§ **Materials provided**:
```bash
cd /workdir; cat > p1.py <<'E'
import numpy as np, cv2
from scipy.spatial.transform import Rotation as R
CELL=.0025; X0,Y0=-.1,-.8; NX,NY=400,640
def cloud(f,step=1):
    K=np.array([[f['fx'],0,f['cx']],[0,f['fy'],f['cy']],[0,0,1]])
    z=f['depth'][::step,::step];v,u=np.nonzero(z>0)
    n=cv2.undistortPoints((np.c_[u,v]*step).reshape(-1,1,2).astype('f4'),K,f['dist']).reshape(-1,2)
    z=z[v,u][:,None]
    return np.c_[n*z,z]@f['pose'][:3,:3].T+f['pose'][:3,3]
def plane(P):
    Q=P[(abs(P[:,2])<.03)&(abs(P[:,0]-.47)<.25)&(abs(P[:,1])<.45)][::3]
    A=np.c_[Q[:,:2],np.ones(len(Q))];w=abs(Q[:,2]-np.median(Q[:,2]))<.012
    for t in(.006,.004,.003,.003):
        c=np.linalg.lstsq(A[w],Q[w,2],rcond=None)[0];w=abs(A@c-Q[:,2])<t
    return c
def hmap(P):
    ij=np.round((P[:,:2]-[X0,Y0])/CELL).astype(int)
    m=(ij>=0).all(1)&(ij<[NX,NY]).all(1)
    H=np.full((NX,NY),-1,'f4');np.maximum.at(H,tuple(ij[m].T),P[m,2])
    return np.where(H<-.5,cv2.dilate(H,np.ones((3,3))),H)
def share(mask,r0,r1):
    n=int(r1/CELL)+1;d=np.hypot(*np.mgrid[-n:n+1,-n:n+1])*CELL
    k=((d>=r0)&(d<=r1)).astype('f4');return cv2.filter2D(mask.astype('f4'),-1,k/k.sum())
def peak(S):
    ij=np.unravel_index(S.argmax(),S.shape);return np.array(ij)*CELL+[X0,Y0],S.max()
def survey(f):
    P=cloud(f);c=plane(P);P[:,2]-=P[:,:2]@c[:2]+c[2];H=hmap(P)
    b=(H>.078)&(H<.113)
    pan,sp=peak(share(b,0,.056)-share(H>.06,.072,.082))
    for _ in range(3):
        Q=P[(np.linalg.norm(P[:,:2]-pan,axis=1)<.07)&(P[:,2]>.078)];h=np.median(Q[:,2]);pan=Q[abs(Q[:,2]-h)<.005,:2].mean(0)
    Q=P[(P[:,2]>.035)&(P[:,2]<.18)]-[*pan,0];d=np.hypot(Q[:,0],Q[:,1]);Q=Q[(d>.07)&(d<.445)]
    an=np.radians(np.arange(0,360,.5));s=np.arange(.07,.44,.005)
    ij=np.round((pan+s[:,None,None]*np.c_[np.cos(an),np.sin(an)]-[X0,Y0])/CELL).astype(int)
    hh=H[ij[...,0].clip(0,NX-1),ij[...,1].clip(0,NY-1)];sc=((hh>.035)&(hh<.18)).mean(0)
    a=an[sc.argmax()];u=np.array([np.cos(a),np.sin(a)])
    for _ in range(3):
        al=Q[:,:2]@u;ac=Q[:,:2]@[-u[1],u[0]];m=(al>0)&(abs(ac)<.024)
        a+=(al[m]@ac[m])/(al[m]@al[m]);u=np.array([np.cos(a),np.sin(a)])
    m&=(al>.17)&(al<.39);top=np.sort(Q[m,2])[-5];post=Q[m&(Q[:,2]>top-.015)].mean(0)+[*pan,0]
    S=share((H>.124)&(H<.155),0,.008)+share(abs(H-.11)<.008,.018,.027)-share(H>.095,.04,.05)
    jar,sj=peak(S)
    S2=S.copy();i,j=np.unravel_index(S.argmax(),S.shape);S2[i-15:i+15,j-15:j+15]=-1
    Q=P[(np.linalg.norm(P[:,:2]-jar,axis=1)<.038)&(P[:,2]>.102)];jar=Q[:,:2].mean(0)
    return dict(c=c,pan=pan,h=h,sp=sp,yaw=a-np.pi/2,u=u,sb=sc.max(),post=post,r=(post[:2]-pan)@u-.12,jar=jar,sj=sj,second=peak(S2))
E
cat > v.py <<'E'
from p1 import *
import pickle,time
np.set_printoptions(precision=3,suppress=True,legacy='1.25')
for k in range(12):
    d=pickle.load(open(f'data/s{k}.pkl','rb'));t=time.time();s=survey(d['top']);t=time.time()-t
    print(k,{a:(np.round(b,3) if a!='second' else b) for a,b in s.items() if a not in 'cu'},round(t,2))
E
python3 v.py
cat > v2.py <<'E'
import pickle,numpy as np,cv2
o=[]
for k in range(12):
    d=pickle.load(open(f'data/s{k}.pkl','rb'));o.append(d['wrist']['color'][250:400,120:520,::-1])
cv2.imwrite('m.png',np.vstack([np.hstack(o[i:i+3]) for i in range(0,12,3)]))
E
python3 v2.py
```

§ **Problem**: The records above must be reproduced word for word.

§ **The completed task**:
```bash
cd /workdir; cat > p1.py <<'E'
import numpy as np, cv2
from scipy.spatial.transform import Rotation as R
CELL=.0025; X0,Y0=-.1,-.8; NX,NY=400,640
def cloud(f,step=1):
    K=np.array([[f['fx'],0,f['cx']],[0,f['fy'],f['cy']],[0,0,1]])
    z=f['depth'][::step,::step];v,u=np.nonzero(z>0)
    n=cv2.undistortPoints((np.c_[u,v]*step).reshape(-1,1,2).astype('f4'),K,f['dist']).reshape(-1,2)
    z=z[v,u][:,None]
    return np.c_[n*z,z]@f['pose'][:3,:3].T+f['pose'][:3,3]
def plane(P):
    Q=P[(abs(P[:,2])<.03)&(abs(P[:,0]-.47)<.25)&(abs(P[:,1])<.45)][::3]
    A=np.c_[Q[:,:2],np.ones(len(Q))];w=abs(Q[:,2]-np.median(Q[:,2]))<.012
    for t in(.006,.004,.003,.003):
        c=np.linalg.lstsq(A[w],Q[w,2],rcond=None)[0];w=abs(A@c-Q[:,2])<t
    return c
def hmap(P):
    ij=np.round((P[:,:2]-[X0,Y0])/CELL).astype(int)
    m=(ij>=0).all(1)&(ij<[NX,NY]).all(1)
    H=np.full((NX,NY),-1,'f4');np.maximum.at(H,tuple(ij[m].T),P[m,2])
    return np.where(H<-.5,cv2.dilate(H,np.ones((3,3))),H)
def share(mask,r0,r1):
    n=int(r1/CELL)+1;d=np.hypot(*np.mgrid[-n:n+1,-n:n+1])*CELL
    k=((d>=r0)&(d<=r1)).astype('f4');return cv2.filter2D(mask.astype('f4'),-1,k/k.sum())
def peak(S):
    ij=np.unravel_index(S.argmax(),S.shape);return np.array(ij)*CELL+[X0,Y0],S.max()
def survey(f):
    P=cloud(f);c=plane(P);P[:,2]-=P[:,:2]@c[:2]+c[2];H=hmap(P)
    b=(H>.078)&(H<.113)
    pan,sp=peak(share(b,0,.056)-share(H>.06,.072,.082))
    for _ in range(3):
        Q=P[(np.linalg.norm(P[:,:2]-pan,axis=1)<.07)&(P[:,2]>.078)];h=np.median(Q[:,2]);pan=Q[abs(Q[:,2]-h)<.005,:2].mean(0)
    Q=P[(P[:,2]>.035)&(P[:,2]<.18)]-[*pan,0];d=np.hypot(Q[:,0],Q[:,1]);Q=Q[(d>.07)&(d<.445)]
    an=np.radians(np.arange(0,360,.5));s=np.arange(.07,.44,.005)
    ij=np.round((pan+s[:,None,None]*np.c_[np.cos(an),np.sin(an)]-[X0,Y0])/CELL).astype(int)
    hh=H[ij[...,0].clip(0,NX-1),ij[...,1].clip(0,NY-1)];sc=((hh>.035)&(hh<.18)).mean(0)
    a=an[sc.argmax()];u=np.array([np.cos(a),np.sin(a)])
    for _ in range(3):
        al=Q[:,:2]@u;ac=Q[:,:2]@[-u[1],u[0]];m=(al>0)&(abs(ac)<.024)
        a+=(al[m]@ac[m])/(al[m]@al[m]);u=np.array([np.cos(a),np.sin(a)])
    m&=(al>.17)&(al<.39);top=np.sort(Q[m,2])[-5];post=Q[m&(Q[:,2]>top-.015)].mean(0)+[*pan,0]
    S=share((H>.124)&(H<.155),0,.008)+share(abs(H-.11)<.008,.018,.027)-share(H>.095,.04,.05)
    jar,sj=peak(S)
    S2=S.copy();i,j=np.unravel_index(S.argmax(),S.shape);S2[i-15:i+15,j-15:j+15]=-1
    Q=P[(np.linalg.norm(P[:,:2]-jar,axis=1)<.038)&(P[:,2]>.102)];jar=Q[:,:2].mean(0)
    return dict(c=c,pan=pan,h=h,sp=sp,yaw=a-np.pi/2,u=u,sb=sc.max(),post=post,r=(post[:2]-pan)@u-.12,jar=jar,sj=sj,second=peak(S2))
E
cat > v.py <<'E'
from p1 import *
import pickle,time
np.set_printoptions(precision=3,suppress=True,legacy='1.25')
for k in range(12):
    d=pickle.load(open(f'data/s{k}.pkl','rb'));t=time.time();s=survey(d['top']);t=time.time()-t
    print(k,{a:(np.round(b,3) if a!='second' else b) for a,b in s.items() if a not in 'cu'},round(t,2))
E
python3 v.py
cat > v2.py <<'E'
import pickle,numpy as np,cv2
o=[]
for k in range(12):
    d=pickle.load(open(f'data/s{k}.pkl','rb'));o.append(d['wrist']['color'][250:400,120:520,::-1])
cv2.imwrite('m.png',np.vstack([np.hstack(o[i:i+3]) for i in range(0,12,3)]))
E
python3 v2.py
```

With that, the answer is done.